Pero puede transmitir significados diferentes, positivos o negativos.  Por ejemplo:

  • Demostrar atención, creando así un mejor clima para la comunicación.
  • Desinterés en tratar el tema de conversación.
  • Mostrar que se está preparando la respuesta que se dará a continuación.
  • Evitar la discusión sobre un asunto controvertido.
  • No estar seguro de lo que quiere decir el interlocutor.
  • Trasladar que se está de acuerdo con el punto de vista expuesto por la otra persona.
  • O que se está en desacuerdo.
  • Irritación o frustración.
  • No saber qué decir.

La lista puede ser mucho más amplia. Lo que es evidente es que hay una gran variedad de significados atribuibles al silencio.

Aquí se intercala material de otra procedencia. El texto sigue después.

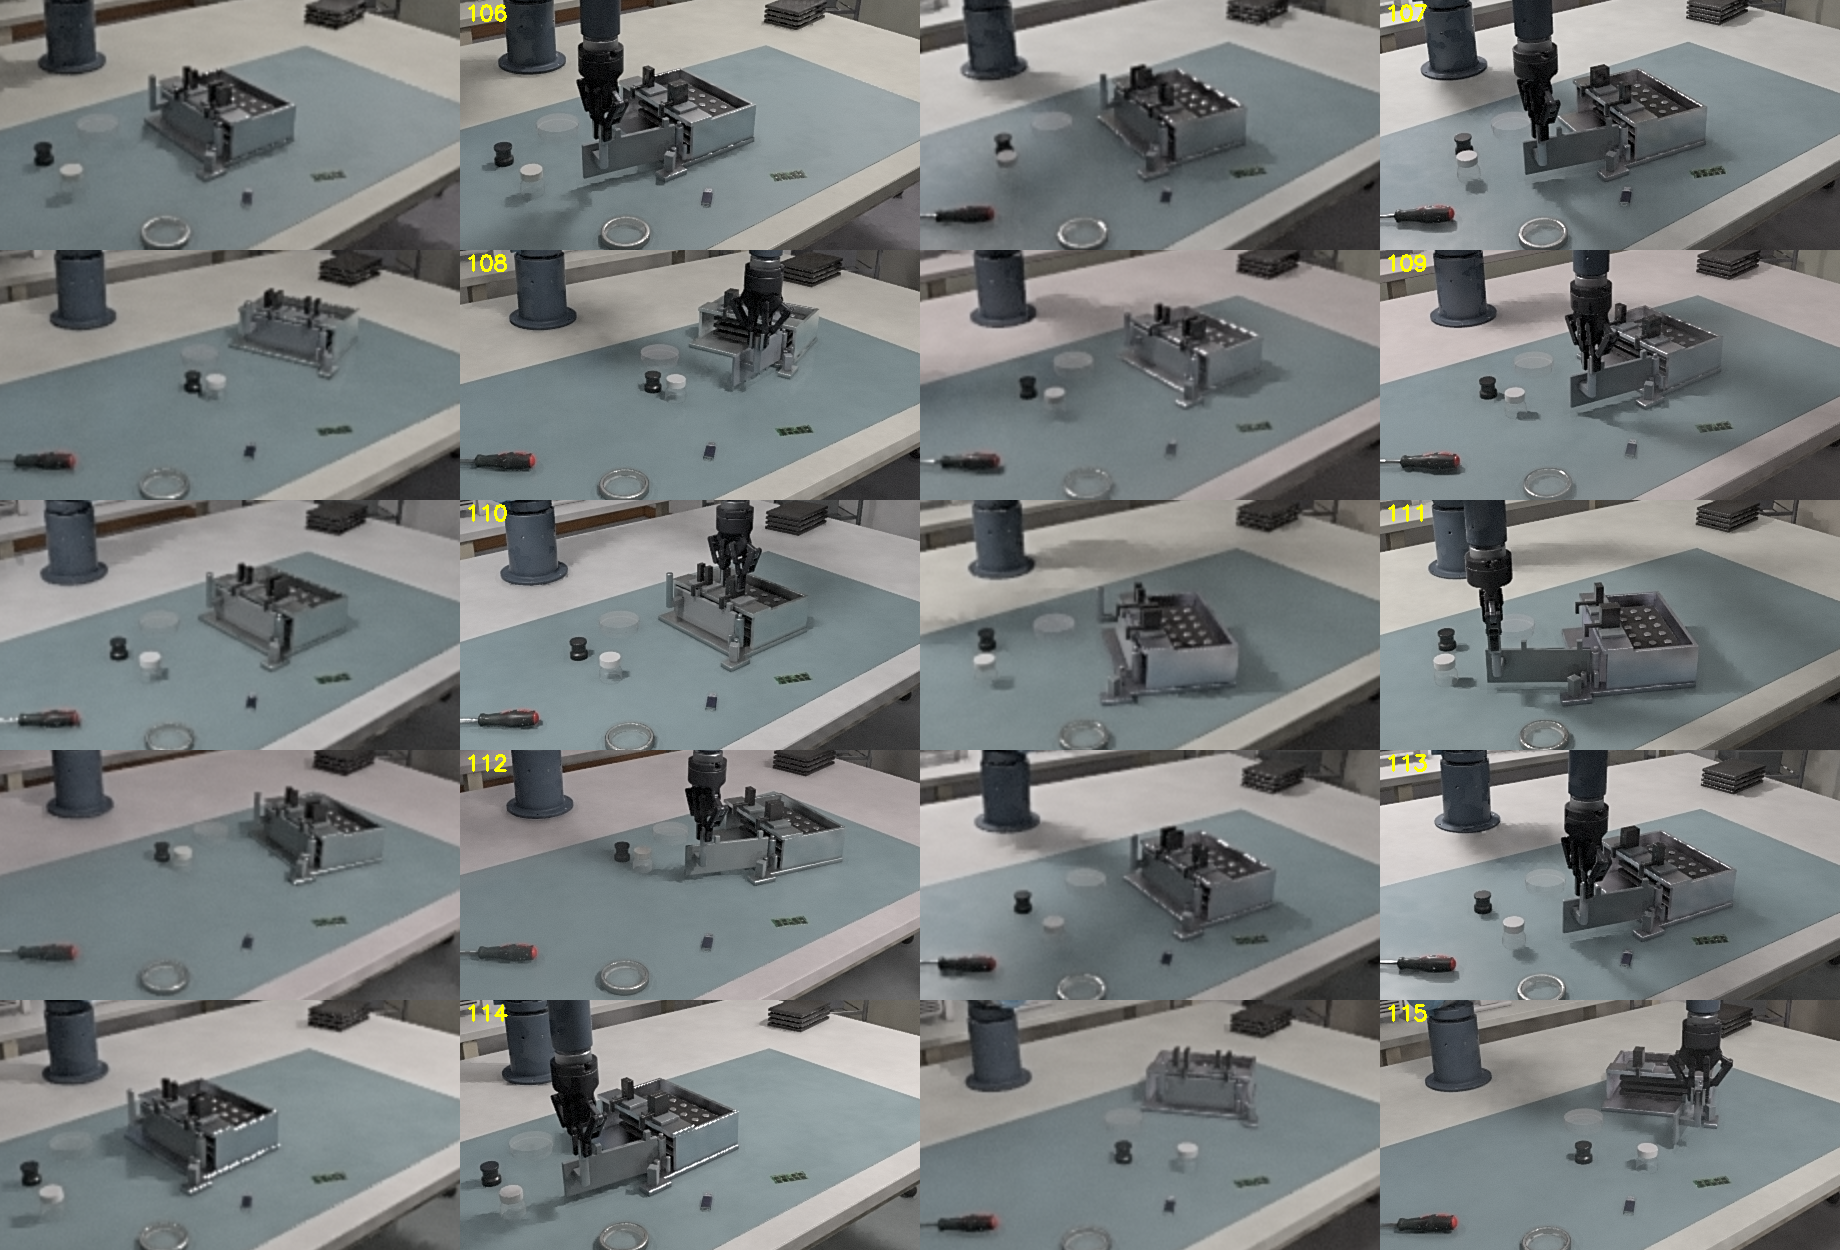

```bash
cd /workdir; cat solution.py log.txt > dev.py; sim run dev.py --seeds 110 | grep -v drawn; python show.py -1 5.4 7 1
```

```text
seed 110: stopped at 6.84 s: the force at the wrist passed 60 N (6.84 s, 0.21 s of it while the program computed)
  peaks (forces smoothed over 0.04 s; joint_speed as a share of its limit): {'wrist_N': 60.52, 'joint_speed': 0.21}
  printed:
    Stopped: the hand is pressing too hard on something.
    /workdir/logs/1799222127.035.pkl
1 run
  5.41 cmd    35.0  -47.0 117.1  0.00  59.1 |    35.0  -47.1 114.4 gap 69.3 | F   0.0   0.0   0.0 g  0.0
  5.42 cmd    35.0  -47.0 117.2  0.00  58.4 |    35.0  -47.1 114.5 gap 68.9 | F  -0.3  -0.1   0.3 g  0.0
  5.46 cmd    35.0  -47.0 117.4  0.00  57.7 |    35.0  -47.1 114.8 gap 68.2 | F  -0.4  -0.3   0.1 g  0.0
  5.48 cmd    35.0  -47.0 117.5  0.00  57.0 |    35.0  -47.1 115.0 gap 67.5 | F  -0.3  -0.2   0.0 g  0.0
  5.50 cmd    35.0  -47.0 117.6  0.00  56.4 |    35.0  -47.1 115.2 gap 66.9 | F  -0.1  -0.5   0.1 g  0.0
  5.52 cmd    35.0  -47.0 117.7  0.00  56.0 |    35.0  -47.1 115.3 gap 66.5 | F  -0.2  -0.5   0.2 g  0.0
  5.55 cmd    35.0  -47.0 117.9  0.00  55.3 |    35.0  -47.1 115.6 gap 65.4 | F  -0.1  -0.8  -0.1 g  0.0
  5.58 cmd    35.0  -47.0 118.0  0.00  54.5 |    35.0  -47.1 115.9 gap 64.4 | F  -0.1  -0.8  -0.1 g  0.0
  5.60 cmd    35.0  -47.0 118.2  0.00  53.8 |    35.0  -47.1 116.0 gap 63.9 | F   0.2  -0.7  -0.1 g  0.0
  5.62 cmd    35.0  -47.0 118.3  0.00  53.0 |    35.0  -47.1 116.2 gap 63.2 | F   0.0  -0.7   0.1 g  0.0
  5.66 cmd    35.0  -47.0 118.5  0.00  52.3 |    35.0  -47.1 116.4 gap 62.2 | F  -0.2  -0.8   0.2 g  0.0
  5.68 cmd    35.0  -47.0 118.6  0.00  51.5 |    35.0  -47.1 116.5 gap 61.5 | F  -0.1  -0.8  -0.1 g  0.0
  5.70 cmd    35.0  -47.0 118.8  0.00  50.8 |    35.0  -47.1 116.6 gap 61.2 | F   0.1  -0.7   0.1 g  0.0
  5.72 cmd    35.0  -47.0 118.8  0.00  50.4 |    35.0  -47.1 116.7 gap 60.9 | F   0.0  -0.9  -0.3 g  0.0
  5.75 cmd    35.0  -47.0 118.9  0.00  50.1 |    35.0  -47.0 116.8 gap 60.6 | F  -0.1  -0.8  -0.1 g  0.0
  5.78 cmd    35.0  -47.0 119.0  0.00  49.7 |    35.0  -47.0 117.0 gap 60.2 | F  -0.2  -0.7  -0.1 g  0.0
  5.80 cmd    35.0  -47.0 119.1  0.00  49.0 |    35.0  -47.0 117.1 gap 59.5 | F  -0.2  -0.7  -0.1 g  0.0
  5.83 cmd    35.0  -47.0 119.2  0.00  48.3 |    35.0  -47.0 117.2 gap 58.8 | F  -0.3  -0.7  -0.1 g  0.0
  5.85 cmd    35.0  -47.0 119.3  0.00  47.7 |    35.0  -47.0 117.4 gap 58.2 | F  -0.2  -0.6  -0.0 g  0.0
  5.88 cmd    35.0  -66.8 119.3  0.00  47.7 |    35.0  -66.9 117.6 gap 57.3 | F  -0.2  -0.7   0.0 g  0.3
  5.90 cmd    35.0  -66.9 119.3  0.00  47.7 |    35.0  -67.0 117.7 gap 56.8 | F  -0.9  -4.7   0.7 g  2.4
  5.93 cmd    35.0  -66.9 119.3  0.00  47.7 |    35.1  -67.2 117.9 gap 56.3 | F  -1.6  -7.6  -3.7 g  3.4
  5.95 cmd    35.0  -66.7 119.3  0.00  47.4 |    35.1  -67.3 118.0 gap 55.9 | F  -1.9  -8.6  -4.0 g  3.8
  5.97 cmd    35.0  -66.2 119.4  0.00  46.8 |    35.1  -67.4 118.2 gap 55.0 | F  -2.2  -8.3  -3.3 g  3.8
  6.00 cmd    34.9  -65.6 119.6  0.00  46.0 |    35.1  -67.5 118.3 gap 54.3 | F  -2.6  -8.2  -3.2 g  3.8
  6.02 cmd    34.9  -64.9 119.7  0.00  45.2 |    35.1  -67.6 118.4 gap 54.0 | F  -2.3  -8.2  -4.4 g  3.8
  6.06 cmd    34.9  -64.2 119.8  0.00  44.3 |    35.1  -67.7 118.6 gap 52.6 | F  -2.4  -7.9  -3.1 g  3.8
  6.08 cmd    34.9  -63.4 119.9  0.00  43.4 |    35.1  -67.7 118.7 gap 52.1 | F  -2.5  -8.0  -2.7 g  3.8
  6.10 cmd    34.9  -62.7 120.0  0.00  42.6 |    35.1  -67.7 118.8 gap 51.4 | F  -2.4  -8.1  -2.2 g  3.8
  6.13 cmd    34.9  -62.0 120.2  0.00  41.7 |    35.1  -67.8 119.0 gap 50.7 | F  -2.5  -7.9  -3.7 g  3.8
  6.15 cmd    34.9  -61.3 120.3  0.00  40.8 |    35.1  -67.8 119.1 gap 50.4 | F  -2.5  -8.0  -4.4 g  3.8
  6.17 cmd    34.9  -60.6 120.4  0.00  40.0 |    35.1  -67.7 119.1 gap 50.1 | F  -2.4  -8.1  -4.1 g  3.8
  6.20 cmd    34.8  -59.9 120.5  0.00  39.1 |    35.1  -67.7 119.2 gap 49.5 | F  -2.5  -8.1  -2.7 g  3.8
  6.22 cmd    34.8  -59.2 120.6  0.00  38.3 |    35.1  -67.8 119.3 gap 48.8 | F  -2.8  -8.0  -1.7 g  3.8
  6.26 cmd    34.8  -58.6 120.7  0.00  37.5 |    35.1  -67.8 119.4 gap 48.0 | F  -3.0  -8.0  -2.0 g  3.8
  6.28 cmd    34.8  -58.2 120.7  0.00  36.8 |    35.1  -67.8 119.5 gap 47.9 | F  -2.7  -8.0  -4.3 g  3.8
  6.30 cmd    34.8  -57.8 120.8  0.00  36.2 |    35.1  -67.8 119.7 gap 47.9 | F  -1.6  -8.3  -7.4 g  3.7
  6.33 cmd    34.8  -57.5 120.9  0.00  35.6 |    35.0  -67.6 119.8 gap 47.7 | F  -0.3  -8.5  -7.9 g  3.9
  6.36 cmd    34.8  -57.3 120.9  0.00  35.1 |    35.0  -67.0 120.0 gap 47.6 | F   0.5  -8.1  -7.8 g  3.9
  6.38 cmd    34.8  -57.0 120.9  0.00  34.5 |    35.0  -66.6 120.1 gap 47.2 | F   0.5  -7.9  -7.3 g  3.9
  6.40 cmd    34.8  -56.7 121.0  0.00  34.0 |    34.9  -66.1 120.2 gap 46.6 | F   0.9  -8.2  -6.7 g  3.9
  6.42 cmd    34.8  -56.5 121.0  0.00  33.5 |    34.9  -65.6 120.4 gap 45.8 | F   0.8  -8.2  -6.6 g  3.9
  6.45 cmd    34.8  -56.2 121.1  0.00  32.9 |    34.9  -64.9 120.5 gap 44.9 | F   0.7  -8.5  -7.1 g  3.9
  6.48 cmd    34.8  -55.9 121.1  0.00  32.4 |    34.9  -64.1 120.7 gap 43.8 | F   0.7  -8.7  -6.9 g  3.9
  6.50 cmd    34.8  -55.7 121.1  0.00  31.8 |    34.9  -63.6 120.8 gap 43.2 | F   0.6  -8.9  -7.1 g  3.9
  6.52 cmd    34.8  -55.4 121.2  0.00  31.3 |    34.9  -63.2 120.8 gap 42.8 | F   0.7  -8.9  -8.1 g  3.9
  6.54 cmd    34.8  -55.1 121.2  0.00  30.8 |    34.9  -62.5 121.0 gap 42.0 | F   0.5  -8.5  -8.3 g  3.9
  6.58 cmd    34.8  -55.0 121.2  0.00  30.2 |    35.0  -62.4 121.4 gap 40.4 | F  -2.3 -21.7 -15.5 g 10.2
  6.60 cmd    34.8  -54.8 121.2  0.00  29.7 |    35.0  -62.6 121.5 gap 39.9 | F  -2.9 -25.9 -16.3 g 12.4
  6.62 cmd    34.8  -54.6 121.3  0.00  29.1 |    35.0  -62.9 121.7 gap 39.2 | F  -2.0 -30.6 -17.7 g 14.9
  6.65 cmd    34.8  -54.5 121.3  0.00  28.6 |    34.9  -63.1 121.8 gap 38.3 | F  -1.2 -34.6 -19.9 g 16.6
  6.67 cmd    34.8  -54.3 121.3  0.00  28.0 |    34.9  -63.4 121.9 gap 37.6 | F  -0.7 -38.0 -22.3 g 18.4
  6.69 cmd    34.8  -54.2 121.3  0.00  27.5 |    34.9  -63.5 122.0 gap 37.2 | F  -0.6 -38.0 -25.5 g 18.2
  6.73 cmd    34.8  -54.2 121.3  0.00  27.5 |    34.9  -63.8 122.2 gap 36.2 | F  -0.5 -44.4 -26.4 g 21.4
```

Silencio y Comunicación: Diferencias Culturales

Silencio y comunicación tienen significados distintos al considerar la perspectiva sociocultural. Al silencio se le concede un valor positivo o negativo según cada cultura. Las orientales estiman el silencio, lo consideran aceptable y deseable; frente a las occidentales, donde es valorado generalmente como desagradable.

En occidente, si bien con diferencias entre algunas sociedades, se prefiere evitar el silencio durante la conversación. Se tiende a llenar el vacío conversacional. Recuerde esa frase habitual cuando, en un grupo, se produce el silencio: “ha pasado un ángel”.

La incomodidad que provoca el silencio puede acentuarse si va acompañado de contacto visual, hasta el punto de que tendemos a escapar del silencio ocupando su espacio hablando.

Muy probablemente conocerá esa sensación de presión ante un silencio, y cómo en esas ocasiones ha tendido a hablar. Incluso a decir algo sobre usted misma que, normalmente, no revelaría.

En otras culturas, las personas no se sienten presionadas para hablar cuando se produce el silencio. Éste es aceptado como normal.

En las culturas china y japonesa, tiene connotaciones positivas. Cultivan la práctica del silencio, en contraste con la cultura occidental, donde se pone énfasis en la comunicación verbal.

Un ejemplo elocuente lo aporta Haru Yamada[1]. En su estudio encontró que, en las reuniones de negocios, los japoneses se sentían cómodos con silencios de 8’2 segundos; mientras los estadounidenses reducían ese intervalo a la mitad.

Es decir, los japoneses toleran un silencio considerablemente más amplio. Silencio que les permite escuchar y pensar sobre el mejor modo de responder.

Recomendación


Sea prudente. Somos dueños de nuestros silencios y esclavos de nuestras palabras. El silencio puede ser un gran aliado cuando se comunica con una persona o con un grupo.

Cómo Utilizar el Silencio

Como hemos visto, silencio y comunicación no es un oxímoron; no tienen significados opuestos. El silencio puede ser utilizado conscientemente para mejorar el proceso comunicativo y, también, para conseguir objetivos. Veamos algunos ejemplos.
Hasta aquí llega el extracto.